Xylem Maturation Patterns
- Exarch (roots): protoxylem outside → maturation proceeds inward (metaxylem central).
\text{root pattern} = \text{exarch} - Endarch (stems): protoxylem nearest stem center; metaxylem toward periphery.
\text{stem pattern} = \text{endarch} - Diagnostic for distinguishing fossil/ extant roots vs stems; informs plant phylogeny (e.g., lycophyte fossils).
Pericycle – The Hidden Cambium
- Parenchyma layer just inside endodermis.
- Retains meristematic competence; functions:
- Origination of lateral roots (primary meristem replicates internally before emergence).
- Contributes to vascular cambium during secondary growth.
- Later forms part of cork cambium (phellogen) in mature, woody roots.

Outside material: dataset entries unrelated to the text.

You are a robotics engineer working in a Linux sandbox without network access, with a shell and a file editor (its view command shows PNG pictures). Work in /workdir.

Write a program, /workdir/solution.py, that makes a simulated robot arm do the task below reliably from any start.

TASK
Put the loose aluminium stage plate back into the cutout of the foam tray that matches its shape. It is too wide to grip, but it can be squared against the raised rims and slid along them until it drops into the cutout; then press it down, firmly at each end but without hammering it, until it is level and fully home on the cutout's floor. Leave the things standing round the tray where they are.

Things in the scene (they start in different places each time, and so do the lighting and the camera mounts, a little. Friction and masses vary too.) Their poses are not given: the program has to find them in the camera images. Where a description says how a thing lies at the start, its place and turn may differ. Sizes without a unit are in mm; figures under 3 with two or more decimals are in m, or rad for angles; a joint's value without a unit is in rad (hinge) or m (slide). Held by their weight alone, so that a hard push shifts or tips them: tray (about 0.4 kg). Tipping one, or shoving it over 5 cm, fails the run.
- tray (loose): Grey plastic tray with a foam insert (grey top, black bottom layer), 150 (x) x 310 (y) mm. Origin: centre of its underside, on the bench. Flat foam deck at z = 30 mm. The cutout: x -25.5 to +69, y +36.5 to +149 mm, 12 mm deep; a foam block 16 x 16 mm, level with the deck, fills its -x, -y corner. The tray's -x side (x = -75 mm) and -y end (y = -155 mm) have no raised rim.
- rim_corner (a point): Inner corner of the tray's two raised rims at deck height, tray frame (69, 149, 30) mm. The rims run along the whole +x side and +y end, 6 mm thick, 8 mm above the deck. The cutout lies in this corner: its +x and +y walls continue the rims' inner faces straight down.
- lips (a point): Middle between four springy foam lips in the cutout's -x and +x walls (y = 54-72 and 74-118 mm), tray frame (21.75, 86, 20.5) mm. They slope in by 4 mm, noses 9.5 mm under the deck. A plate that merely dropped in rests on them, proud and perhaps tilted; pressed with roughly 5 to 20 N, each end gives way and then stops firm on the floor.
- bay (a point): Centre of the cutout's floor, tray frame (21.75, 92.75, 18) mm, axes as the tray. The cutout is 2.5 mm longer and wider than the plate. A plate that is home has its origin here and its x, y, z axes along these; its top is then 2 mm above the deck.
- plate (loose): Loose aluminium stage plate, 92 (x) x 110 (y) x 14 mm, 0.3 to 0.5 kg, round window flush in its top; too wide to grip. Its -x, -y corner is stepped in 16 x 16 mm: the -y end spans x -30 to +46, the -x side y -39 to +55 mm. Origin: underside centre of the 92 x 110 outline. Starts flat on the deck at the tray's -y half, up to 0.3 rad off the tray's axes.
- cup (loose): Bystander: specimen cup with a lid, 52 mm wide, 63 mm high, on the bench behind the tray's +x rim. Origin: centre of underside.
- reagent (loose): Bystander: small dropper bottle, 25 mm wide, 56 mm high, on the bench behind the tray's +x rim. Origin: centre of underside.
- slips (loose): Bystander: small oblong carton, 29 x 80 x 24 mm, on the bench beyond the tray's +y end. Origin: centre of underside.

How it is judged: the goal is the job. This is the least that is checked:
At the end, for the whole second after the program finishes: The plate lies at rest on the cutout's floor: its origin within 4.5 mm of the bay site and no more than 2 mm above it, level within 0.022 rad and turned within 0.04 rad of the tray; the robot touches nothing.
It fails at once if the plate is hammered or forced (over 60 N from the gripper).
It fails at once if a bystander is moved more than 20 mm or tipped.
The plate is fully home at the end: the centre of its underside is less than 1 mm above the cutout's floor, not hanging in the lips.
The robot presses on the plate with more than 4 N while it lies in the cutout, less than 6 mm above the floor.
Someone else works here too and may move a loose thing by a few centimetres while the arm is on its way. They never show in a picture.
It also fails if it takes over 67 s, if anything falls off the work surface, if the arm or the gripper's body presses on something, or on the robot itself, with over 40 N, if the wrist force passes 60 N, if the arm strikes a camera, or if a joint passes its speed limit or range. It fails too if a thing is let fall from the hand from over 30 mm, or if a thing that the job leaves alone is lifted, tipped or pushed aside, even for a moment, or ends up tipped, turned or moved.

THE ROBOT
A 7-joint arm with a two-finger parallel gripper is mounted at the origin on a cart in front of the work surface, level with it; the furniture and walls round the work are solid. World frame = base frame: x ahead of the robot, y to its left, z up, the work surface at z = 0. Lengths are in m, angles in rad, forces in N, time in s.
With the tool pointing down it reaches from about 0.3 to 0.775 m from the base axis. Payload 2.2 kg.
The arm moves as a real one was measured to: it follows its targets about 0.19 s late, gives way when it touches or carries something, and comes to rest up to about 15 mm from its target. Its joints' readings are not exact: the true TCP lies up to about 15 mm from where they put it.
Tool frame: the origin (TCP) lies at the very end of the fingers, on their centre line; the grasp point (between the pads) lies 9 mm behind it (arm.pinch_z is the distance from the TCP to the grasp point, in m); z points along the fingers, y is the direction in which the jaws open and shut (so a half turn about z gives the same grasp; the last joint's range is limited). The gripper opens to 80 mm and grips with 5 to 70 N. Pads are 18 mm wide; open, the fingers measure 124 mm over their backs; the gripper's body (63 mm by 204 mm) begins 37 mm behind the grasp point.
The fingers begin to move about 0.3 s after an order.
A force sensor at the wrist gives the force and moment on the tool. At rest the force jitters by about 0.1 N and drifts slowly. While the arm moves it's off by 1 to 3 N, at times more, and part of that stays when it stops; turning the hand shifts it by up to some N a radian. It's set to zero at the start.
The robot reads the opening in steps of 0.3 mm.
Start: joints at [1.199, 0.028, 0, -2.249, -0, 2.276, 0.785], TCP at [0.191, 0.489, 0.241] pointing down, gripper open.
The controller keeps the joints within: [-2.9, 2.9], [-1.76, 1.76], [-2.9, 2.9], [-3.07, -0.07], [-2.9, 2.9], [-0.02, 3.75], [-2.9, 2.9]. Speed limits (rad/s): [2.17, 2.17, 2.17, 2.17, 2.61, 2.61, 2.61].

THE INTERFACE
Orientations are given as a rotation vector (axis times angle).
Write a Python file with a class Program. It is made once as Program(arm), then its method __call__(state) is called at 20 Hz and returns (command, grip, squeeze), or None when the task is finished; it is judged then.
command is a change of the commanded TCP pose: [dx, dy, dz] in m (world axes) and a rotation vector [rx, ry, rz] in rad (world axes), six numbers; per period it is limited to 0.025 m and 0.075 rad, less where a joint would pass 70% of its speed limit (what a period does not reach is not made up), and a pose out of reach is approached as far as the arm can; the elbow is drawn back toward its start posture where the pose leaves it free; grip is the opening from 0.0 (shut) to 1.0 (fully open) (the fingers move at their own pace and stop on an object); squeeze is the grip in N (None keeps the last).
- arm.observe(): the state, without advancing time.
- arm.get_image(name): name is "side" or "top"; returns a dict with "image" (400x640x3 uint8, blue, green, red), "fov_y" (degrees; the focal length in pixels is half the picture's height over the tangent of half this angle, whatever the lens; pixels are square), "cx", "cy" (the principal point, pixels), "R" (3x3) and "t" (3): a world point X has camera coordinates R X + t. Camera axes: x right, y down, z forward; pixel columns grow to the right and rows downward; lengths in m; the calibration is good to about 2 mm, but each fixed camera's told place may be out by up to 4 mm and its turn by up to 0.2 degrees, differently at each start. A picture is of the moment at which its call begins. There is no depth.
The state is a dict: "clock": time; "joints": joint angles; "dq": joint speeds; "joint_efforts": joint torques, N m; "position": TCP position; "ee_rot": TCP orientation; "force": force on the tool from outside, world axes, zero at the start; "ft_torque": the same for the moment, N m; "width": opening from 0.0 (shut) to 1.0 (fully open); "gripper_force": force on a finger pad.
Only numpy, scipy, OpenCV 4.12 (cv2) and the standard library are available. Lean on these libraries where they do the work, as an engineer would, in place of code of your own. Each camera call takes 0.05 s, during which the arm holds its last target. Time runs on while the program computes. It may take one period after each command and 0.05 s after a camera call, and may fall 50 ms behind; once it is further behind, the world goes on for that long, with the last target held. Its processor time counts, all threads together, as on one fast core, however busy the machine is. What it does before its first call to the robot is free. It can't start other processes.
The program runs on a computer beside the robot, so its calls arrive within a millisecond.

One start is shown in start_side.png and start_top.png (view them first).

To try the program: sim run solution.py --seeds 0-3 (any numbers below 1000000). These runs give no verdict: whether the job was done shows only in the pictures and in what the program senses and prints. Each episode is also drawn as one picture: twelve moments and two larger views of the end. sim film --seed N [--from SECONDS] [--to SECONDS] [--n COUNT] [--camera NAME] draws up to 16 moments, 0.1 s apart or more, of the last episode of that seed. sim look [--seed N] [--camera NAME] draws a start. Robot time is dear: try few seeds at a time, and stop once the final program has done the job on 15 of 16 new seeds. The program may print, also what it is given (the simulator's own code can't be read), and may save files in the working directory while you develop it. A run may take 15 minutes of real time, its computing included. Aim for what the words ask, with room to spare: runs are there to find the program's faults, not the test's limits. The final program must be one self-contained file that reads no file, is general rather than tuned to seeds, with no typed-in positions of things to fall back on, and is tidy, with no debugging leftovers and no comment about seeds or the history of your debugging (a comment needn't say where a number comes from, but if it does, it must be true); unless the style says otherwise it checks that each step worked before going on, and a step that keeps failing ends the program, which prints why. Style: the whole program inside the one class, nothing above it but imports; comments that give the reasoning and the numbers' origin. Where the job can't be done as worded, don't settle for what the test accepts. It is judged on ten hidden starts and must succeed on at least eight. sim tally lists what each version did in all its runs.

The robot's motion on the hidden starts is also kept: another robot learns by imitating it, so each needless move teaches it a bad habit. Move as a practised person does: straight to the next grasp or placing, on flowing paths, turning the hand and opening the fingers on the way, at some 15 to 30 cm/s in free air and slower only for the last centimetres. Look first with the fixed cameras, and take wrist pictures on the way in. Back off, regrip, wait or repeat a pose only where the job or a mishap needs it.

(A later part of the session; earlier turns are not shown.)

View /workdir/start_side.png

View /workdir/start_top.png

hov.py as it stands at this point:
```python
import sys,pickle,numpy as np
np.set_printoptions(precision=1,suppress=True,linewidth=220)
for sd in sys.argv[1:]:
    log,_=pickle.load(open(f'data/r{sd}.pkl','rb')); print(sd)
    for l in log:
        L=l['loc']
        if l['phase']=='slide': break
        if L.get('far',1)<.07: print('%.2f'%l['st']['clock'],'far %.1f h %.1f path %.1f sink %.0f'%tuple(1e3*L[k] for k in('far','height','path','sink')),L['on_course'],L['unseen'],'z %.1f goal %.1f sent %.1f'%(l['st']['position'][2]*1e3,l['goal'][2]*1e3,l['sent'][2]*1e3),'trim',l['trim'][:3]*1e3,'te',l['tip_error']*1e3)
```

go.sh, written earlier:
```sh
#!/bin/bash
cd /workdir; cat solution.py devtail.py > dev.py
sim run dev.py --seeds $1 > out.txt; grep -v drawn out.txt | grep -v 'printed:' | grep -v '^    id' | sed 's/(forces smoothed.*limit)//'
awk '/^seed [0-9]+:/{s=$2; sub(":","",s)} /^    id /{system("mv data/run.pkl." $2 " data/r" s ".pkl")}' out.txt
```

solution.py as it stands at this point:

- Cell division re-initiates in pericycle opposite protoxylem poles (often 2–3 adjacent cells).
- Lateral root primordium forms, organized like miniature root apex.
- Primordium pushes outward, penetrating endodermis, cortex, epidermis.
- Emerges externally without disrupting primary root tip (no buds on elongating zone).
Key Take-Home Messages
- Roots = critical yet hidden organs: anchorage, absorption, storage, ecological water redistribution.
- Primary root has 4 distinct developmental zones; know cell activities in each.
- Three tissue systems (dermal, ground, vascular) appear in predictable layers; understand epidermis → cortex (with endodermis) → stele sequence.
- Stele architecture (protostele vs siphonostele) & xylem maturation (exarch vs endarch) are taxonomically and functionally significant.
- Pericycle is essential: initiates lateral roots and later contributes to secondary growth.